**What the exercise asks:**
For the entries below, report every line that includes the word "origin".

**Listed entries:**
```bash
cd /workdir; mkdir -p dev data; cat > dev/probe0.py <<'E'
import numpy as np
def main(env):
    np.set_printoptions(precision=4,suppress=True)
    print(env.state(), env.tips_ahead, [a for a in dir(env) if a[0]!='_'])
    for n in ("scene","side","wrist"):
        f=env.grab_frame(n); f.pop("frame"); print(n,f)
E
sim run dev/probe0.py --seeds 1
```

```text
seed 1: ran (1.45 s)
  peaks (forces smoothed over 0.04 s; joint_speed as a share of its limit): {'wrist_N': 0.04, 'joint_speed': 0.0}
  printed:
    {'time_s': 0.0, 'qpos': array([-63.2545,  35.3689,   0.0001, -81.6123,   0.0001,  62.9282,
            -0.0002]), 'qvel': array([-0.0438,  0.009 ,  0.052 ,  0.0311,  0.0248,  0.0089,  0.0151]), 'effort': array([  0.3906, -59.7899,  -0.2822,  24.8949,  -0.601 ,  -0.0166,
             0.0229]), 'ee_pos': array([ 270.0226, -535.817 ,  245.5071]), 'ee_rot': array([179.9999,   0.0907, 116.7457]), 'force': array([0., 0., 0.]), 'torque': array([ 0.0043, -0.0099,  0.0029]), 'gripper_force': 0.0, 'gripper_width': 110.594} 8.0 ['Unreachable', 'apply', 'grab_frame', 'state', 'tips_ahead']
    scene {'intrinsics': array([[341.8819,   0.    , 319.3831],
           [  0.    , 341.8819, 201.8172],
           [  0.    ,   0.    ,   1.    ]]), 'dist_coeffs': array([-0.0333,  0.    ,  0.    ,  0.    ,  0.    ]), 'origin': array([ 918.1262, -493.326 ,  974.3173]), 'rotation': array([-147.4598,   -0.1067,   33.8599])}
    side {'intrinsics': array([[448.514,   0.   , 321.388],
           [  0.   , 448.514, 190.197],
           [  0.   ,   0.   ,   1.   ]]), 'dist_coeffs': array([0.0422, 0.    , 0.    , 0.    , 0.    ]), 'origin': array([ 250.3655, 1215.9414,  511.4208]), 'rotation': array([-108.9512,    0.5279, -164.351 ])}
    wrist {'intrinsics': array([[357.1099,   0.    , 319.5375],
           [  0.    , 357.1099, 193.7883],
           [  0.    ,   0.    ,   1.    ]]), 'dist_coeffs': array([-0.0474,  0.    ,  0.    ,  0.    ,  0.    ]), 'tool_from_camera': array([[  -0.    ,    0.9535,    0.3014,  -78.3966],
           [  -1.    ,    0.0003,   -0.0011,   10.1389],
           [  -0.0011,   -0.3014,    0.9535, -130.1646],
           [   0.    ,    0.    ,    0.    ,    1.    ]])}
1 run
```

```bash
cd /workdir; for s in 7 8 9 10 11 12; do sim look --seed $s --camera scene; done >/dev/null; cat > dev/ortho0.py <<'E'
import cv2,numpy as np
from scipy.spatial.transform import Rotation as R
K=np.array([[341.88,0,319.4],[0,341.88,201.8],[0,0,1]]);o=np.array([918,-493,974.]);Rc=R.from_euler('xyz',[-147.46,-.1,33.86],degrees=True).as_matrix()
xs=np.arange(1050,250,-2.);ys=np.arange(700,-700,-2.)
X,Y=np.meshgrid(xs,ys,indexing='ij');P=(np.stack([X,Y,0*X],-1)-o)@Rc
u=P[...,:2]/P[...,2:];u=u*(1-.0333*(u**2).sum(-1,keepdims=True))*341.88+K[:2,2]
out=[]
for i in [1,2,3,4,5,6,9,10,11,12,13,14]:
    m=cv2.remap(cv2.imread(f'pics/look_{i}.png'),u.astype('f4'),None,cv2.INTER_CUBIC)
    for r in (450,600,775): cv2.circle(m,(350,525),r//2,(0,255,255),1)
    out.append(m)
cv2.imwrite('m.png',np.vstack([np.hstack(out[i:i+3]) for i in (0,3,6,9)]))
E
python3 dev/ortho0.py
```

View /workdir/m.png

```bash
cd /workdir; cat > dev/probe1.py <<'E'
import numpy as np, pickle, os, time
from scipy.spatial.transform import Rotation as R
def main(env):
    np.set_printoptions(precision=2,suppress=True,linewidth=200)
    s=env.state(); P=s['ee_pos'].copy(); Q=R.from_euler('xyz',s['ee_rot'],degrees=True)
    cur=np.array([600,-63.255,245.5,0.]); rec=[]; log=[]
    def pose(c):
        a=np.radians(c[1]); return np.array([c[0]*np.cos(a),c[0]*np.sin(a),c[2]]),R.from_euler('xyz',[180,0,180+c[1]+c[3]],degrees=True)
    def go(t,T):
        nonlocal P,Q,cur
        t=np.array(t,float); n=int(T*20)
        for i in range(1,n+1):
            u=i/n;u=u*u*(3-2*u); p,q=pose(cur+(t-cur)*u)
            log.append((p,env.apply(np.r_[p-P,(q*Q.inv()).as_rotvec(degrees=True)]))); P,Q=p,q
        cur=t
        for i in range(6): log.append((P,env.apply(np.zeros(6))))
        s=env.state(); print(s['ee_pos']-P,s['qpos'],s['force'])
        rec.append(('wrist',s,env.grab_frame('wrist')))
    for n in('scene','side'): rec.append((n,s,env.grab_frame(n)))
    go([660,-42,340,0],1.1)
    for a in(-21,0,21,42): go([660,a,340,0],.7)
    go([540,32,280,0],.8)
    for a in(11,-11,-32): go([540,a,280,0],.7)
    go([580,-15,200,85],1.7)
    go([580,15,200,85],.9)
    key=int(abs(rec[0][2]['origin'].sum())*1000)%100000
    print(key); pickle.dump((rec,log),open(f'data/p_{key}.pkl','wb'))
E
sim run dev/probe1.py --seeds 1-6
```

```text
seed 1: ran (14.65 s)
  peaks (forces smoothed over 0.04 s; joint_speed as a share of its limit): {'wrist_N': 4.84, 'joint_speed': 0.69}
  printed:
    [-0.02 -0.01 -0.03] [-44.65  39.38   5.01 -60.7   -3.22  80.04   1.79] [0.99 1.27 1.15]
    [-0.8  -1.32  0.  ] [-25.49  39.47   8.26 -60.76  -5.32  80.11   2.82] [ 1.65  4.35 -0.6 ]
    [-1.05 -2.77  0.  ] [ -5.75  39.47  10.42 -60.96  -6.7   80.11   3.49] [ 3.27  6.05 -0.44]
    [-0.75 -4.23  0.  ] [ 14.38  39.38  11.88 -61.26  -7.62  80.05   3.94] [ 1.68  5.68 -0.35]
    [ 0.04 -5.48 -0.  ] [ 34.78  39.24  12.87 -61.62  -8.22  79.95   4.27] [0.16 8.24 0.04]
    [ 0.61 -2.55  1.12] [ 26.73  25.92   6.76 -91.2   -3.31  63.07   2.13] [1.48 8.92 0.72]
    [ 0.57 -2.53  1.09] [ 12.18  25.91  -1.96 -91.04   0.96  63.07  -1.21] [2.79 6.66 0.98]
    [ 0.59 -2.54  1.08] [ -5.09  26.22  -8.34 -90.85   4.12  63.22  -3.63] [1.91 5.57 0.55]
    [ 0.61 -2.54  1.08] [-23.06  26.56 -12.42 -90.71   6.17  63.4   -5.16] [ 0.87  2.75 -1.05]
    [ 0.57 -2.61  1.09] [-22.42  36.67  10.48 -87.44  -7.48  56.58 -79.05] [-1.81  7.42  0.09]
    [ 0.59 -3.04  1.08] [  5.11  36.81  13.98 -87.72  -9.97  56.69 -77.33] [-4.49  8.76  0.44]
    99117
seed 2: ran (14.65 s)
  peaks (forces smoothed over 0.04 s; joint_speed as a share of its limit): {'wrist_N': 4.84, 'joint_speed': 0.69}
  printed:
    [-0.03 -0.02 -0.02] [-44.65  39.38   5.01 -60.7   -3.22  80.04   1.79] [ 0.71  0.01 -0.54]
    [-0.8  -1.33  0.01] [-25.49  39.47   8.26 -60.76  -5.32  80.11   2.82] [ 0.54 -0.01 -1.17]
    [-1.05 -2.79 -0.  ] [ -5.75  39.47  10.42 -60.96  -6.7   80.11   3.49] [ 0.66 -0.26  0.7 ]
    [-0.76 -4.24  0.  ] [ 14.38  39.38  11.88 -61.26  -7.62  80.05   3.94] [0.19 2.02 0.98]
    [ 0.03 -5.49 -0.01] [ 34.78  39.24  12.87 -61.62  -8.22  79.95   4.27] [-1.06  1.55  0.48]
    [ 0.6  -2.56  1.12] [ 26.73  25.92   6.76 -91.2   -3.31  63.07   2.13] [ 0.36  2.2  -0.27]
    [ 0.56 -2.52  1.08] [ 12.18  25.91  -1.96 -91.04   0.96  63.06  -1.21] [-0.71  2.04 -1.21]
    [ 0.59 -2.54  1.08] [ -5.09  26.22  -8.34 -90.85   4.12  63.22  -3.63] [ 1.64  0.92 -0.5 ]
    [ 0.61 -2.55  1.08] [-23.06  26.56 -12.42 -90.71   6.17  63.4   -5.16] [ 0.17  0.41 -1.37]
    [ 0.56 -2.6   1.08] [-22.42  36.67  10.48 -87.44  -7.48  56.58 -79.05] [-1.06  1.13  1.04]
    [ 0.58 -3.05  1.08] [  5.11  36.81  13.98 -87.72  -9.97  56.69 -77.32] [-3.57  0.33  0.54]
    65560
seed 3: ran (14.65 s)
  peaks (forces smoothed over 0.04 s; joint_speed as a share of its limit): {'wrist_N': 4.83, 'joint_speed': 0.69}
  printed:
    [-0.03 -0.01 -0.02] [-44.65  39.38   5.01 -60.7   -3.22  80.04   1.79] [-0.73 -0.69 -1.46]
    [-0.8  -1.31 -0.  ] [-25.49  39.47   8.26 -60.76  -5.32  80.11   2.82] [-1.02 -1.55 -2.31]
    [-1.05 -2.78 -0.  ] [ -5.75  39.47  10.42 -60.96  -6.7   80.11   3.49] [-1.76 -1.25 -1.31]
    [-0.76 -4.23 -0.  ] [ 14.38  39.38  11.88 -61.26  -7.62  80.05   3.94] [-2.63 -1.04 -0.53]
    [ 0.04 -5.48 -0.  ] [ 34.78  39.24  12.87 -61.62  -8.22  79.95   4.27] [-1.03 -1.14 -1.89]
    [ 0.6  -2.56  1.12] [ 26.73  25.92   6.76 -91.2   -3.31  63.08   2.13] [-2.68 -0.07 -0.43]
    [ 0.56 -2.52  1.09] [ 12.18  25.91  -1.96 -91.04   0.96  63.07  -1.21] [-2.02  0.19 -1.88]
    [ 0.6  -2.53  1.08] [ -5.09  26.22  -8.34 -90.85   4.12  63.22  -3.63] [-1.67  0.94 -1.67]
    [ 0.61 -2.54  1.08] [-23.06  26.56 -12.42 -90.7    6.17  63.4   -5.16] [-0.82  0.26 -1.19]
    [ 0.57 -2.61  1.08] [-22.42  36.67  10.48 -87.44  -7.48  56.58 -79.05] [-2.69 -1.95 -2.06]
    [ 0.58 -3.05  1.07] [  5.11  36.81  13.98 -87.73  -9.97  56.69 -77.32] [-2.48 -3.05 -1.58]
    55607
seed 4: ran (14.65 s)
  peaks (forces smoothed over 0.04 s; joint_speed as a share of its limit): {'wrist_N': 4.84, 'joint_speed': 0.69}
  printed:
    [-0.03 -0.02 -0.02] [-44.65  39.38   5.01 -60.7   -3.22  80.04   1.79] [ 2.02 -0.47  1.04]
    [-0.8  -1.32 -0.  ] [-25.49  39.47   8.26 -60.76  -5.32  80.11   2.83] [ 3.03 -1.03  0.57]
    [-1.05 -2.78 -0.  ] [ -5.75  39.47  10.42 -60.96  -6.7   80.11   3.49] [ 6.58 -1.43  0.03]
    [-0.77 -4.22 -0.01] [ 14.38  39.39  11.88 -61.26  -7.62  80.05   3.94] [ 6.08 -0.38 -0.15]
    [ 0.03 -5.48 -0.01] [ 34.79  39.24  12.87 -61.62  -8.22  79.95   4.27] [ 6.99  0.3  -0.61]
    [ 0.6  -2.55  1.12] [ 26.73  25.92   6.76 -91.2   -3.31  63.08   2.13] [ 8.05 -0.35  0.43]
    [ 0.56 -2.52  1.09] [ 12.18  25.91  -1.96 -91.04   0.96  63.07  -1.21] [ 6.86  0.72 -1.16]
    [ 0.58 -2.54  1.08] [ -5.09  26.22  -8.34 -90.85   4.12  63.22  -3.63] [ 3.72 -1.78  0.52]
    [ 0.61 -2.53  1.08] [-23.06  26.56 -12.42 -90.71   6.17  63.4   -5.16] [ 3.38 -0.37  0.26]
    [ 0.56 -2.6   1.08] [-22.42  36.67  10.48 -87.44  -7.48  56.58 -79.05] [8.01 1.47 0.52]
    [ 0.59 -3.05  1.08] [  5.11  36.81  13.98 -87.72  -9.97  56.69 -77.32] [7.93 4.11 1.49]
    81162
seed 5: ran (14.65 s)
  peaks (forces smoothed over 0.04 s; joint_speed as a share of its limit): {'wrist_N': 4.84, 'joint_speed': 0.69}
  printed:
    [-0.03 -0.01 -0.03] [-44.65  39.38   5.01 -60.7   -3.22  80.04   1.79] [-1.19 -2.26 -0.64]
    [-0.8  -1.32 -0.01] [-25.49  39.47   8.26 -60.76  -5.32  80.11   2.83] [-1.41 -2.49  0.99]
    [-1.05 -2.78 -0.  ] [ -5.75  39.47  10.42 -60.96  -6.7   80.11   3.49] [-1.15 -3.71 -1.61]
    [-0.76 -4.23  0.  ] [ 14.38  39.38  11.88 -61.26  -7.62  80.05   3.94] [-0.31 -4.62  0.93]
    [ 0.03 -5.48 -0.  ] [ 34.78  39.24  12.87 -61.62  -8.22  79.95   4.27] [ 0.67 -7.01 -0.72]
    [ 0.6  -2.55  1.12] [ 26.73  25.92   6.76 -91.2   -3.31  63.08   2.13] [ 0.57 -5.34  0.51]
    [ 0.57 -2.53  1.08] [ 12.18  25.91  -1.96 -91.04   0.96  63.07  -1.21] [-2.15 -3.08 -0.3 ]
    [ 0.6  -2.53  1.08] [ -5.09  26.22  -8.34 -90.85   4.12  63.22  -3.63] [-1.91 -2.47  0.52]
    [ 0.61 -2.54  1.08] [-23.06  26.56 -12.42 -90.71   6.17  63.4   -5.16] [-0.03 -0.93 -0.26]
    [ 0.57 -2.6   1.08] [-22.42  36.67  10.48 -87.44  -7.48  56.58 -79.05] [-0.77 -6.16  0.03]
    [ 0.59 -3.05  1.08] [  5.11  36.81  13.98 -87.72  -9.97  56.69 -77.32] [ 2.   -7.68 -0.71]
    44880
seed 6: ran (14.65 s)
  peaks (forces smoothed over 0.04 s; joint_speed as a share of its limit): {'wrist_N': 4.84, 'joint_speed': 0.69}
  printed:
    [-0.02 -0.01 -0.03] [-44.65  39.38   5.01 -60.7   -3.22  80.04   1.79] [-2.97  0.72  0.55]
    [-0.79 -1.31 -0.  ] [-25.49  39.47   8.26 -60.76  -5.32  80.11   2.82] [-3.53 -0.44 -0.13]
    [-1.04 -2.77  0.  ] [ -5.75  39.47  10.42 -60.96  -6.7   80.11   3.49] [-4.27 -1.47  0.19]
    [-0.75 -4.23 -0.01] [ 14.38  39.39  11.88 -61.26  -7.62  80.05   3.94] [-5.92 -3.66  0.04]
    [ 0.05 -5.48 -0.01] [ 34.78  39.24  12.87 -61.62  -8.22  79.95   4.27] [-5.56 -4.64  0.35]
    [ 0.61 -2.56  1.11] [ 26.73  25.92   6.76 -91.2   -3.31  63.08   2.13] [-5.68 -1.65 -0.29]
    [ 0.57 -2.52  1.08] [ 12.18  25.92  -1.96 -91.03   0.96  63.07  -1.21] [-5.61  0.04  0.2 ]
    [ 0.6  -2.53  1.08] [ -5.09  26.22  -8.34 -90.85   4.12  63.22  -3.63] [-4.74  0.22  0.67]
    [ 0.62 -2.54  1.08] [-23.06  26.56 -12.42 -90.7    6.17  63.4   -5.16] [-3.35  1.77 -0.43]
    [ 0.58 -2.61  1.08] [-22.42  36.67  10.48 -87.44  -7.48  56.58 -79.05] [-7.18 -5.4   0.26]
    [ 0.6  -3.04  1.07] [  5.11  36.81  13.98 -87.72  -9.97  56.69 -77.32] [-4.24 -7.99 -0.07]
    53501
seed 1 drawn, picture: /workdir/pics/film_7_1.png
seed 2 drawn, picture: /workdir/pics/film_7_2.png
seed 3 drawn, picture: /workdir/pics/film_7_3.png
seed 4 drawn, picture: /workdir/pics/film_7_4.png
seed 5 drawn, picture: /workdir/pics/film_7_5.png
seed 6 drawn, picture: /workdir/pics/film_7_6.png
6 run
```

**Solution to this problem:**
           [  0.    ,   0.    ,   1.    ]]), 'dist_coeffs': array([-0.0333,  0.    ,  0.    ,  0.    ,  0.    ]), 'origin': array([ 918.1262, -493.326 ,  974.3173]), 'rotation': array([-147.4598,   -0.1067,   33.8599])}
           [  0.   ,   0.   ,   1.   ]]), 'dist_coeffs': array([0.0422, 0.    , 0.    , 0.    , 0.    ]), 'origin': array([ 250.3655, 1215.9414,  511.4208]), 'rotation': array([-108.9512,    0.5279, -164.351 ])}
    key=int(abs(rec[0][2]['origin'].sum())*1000)%100000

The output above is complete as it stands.